Self-ensembling with mask-boundary domain adaptation for optic disc and cup segmentation

Abstract

Due to different retinal fundus image acquisition devices having various imaging principles, domain shift often occurs between different datasets. Hence, a segmentation network well-trained on one dataset (i.e., source domain) usually obtains very poor performance on another dataset (i.e., target domain), which results in us having to annotate the new dataset (target domain) to train the segmentation network again. However, annotating a new dataset is usually time-consuming and laborious.

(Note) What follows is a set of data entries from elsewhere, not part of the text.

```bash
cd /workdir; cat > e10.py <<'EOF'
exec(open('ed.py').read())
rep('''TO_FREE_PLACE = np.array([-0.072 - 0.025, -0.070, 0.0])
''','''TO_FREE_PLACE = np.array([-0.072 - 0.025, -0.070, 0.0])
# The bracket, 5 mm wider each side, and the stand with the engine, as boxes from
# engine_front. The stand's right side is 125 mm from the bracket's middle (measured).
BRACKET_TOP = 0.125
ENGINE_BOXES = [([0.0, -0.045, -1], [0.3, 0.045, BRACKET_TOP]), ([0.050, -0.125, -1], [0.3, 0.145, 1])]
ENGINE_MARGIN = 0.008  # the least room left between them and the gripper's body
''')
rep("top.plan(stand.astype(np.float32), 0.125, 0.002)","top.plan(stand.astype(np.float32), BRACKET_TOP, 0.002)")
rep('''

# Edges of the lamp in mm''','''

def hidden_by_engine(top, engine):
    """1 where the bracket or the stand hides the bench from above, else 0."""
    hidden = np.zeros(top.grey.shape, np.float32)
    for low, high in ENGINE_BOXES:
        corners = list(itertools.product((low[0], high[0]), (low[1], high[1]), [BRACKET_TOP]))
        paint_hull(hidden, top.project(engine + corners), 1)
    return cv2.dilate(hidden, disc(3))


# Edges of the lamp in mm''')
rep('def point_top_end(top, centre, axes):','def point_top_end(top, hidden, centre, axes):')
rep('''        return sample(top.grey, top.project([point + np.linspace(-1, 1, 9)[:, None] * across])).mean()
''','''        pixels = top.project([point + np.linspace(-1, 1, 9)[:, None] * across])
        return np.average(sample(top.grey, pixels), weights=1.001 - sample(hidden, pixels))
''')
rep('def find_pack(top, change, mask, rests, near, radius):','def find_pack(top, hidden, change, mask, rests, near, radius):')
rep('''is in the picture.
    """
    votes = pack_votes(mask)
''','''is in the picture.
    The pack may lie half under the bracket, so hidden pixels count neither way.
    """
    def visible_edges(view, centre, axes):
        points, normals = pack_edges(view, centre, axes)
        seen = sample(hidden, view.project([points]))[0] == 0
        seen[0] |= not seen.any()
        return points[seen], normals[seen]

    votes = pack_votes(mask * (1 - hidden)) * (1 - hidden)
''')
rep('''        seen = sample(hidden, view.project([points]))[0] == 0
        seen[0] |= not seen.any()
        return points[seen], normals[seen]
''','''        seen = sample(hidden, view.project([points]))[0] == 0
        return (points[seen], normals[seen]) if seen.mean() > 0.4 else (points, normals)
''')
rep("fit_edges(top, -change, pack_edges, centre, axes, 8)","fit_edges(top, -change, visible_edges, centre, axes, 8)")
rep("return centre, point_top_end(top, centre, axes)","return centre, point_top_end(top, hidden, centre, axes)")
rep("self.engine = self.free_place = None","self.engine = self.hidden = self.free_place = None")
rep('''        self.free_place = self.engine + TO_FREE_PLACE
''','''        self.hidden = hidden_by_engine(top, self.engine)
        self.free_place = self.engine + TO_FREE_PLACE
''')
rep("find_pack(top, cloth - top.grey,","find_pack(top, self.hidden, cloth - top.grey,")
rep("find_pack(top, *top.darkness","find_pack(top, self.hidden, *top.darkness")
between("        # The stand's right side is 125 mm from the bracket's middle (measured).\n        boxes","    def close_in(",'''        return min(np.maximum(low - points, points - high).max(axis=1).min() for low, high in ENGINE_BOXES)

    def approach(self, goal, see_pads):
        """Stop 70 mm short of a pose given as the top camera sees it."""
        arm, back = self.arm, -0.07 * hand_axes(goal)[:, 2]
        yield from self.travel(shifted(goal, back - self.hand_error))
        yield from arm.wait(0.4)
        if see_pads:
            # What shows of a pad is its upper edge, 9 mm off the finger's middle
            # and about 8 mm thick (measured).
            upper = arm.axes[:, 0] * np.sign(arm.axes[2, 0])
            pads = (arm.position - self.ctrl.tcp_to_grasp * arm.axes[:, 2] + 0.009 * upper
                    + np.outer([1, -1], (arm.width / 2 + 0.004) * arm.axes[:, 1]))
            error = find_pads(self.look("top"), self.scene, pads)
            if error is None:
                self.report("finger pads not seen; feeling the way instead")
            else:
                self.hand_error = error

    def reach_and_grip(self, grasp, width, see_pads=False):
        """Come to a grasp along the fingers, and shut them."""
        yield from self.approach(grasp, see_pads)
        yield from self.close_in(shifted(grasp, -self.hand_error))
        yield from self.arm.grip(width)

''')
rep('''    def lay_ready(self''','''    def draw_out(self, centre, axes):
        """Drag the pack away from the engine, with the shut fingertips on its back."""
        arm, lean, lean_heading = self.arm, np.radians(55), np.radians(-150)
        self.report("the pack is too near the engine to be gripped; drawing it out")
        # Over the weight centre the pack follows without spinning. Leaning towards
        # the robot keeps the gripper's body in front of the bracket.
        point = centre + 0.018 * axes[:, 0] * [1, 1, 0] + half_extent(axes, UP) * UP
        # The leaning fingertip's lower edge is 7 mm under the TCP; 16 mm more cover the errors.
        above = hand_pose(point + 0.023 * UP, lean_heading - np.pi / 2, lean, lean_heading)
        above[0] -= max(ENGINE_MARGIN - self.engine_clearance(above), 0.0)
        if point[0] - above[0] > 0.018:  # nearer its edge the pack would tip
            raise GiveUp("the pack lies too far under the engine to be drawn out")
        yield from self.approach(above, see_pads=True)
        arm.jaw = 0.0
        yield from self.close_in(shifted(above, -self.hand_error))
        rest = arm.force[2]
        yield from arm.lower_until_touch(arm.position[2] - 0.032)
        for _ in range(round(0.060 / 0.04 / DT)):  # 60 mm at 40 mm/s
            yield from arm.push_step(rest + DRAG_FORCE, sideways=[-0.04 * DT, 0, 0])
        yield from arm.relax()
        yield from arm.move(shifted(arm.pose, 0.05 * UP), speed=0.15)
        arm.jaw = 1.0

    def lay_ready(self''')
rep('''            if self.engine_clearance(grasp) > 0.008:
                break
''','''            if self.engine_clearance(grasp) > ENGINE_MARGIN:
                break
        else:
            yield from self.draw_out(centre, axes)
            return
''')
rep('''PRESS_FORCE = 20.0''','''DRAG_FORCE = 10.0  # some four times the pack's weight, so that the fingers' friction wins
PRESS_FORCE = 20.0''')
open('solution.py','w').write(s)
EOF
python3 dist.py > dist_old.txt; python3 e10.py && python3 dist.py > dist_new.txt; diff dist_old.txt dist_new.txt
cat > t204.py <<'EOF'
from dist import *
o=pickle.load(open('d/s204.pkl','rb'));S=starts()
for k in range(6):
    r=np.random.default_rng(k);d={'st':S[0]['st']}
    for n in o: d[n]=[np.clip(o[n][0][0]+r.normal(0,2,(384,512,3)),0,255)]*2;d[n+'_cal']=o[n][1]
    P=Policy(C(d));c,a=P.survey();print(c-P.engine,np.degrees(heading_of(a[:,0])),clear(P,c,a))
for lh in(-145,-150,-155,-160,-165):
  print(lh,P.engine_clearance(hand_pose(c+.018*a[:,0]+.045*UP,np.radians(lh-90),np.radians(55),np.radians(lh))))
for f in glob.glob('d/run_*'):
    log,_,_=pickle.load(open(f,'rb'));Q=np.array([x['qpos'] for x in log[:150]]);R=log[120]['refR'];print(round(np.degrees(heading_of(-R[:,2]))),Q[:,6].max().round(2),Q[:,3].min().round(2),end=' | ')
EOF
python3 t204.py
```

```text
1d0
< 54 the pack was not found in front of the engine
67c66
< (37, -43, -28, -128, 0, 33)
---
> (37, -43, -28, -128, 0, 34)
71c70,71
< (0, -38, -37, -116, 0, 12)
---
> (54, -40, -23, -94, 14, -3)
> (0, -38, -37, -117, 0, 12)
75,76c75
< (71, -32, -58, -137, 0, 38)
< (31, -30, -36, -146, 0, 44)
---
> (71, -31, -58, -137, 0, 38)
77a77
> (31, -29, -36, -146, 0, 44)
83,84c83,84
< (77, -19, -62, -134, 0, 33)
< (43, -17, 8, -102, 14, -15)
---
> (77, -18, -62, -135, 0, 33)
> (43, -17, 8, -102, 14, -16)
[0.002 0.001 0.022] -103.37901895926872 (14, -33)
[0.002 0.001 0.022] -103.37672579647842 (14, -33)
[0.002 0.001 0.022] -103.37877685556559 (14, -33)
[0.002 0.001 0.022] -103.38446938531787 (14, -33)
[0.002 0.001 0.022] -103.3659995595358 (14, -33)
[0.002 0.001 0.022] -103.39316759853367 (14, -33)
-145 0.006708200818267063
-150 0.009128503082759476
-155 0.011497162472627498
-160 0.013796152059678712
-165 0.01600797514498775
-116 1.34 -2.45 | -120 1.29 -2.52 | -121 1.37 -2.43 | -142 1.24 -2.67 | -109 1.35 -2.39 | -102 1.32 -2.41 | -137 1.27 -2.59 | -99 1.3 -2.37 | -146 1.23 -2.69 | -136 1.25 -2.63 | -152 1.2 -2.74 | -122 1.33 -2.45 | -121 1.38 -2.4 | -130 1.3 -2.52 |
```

To address this problem, we proposed a novel unsupervised domain adaptation method for optic disc and cup segmentation. To be specific, we first utilized a domain adaptation method based on self-ensembling to effectively align the features of the source domain and target domain. Then, we designed a novel backbone network (MBU-Net) to make full use of the mask and boundary information to improve the segmentation performance of self-ensembling. Finally, we proposed an output-level adversarial domain adaptation (OADA) to address the domain shift problem of the structured output space in self-ensembling. In experiments, we test our proposed method on three different target domain datasets including Target Domain 1 (RIM-ONE_r3 dataset), Target Domain 2 (Drishti-GS dataset) and Target Domain 3 (REFUGE dataset). The experimental results demonstrate that our proposed method outperforms the compared state-of-the-art methods in the optic disc and cup segmentation tasks.